- Theatrical poster (1935)
- Directed by: Norton S. Parker; William A. O'Connor (credited as Wm. A. O'Connor);
- Produced by: Willis Kent
- Starring: Lois January
- Narrated by: Willis Kent (credited as presenter)
- Cinematography: Jack Greenhalgh
- Edited by: Holbrook N. Todd
- Production company: Willis Kent Productions
- Distributed by: "State Rights"
- Release date: December 1935;
- Running time: 68 minutes
- Country: United States
- Language: English

= The Pace That Kills (1935 film) =

1935 American exploitation film

The Pace That Kills (also known as Cocaine Madness and The Cocaine Fiends) is a 1935 American exploitation film directed by William O'Connor. The film, starring Lois January, tells the story of Jane Bradford, who gets involved with a drug dealer and becomes addicted to cocaine.

==Plot==
Small-town girl Jane Bradford (Lois January) falls for Nick (Noel Madison), a big-city guy who offers her a chance to escape her small-town life. He introduces her to "headache powder," which she later discovers is cocaine, and it turns out Nick is a drug dealer. By the time they reach the city, Jane is already hooked on the drug.
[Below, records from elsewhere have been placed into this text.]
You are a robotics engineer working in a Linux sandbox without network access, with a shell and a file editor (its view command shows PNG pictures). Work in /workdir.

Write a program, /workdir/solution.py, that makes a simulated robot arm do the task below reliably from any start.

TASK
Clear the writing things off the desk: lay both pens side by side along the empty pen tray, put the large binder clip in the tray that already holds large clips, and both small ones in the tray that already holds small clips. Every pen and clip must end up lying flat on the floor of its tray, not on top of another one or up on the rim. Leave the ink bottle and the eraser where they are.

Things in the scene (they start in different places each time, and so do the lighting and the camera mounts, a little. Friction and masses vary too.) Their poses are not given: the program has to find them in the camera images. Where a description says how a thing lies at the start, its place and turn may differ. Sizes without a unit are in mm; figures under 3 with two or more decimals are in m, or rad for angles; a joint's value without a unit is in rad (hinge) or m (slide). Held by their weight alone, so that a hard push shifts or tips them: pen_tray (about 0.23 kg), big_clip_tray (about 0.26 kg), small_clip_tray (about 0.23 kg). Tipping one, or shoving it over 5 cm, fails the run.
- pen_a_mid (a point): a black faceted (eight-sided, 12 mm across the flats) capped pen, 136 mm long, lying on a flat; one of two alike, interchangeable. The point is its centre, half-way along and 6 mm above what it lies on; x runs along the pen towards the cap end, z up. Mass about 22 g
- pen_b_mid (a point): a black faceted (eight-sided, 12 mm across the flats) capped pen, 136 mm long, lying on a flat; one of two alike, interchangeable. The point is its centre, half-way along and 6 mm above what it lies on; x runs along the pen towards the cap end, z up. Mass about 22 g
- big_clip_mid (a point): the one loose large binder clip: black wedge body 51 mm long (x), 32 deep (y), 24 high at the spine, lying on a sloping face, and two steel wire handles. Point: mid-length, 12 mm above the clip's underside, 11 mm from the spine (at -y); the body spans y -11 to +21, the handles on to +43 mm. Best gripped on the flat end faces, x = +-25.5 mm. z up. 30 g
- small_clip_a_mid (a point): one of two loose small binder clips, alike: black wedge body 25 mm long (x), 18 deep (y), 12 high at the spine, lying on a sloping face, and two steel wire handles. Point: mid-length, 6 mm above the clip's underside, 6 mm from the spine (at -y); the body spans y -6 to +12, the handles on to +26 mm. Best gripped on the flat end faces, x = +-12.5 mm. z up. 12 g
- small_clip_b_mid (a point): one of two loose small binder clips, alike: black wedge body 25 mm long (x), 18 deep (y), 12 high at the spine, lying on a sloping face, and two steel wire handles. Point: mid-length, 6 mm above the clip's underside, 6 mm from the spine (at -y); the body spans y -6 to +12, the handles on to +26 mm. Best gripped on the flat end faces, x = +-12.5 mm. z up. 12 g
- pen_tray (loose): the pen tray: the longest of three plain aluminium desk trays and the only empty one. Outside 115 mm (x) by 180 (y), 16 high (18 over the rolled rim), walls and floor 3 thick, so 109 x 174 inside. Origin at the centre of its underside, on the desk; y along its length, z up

When Jane’s family hears nothing from her for a year, her brother Eddie (Dean Benton) comes to the city to search for her. Eddie finds work at a drive-in carhop and befriends Fanny (Sheila Bromley), a waitress who is one of Nick’s customers. Fanny becomes addicted to the "headache powder" and soon leads Eddie astray. Their downward spiral begins: both are fired and struggle to find new jobs. On the periphery of both Eddie and Jane's lives is Dorothy Farley (Lois Lindsay), a wealthy drive-in customer dating Dan (Charles Delaney), an undercover cop, watches from afar as Eddie and Jane’s lives unravel. Dorothy, who throws money around and offers financial help to those in need, becomes entangled in their chaotic world.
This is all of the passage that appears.